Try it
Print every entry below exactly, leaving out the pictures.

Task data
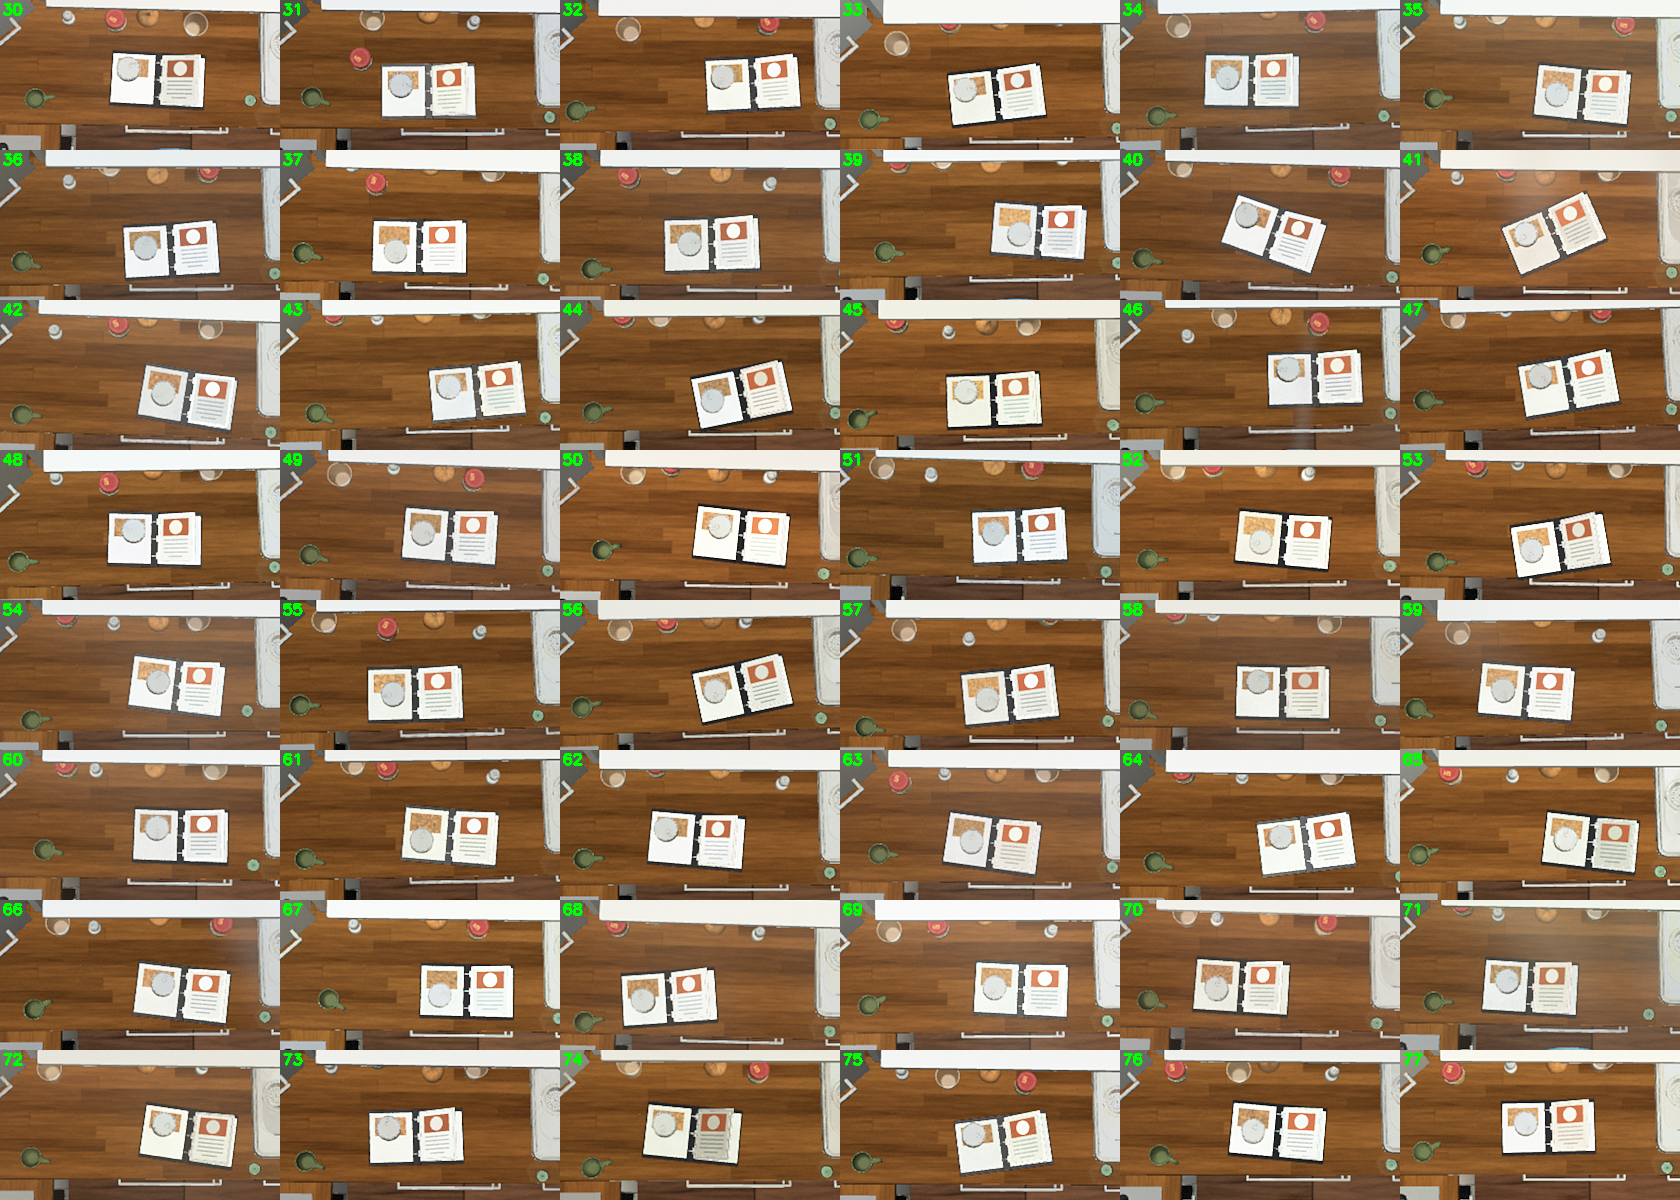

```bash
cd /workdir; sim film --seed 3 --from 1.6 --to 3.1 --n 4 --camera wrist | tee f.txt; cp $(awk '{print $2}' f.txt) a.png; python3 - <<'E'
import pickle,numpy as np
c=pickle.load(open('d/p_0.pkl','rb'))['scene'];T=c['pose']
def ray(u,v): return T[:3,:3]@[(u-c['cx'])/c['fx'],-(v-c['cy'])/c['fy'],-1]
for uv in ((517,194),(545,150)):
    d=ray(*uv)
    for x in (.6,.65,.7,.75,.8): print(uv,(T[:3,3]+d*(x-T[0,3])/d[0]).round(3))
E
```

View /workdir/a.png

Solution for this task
```bash
cd /workdir; sim film --seed 3 --from 1.6 --to 3.1 --n 4 --camera wrist | tee f.txt; cp $(awk '{print $2}' f.txt) a.png; python3 - <<'E'
import pickle,numpy as np
c=pickle.load(open('d/p_0.pkl','rb'))['scene'];T=c['pose']
def ray(u,v): return T[:3,:3]@[(u-c['cx'])/c['fx'],-(v-c['cy'])/c['fy'],-1]
for uv in ((517,194),(545,150)):
    d=ray(*uv)
    for x in (.6,.65,.7,.75,.8): print(uv,(T[:3,3]+d*(x-T[0,3])/d[0]).round(3))
E
```

View /workdir/a.png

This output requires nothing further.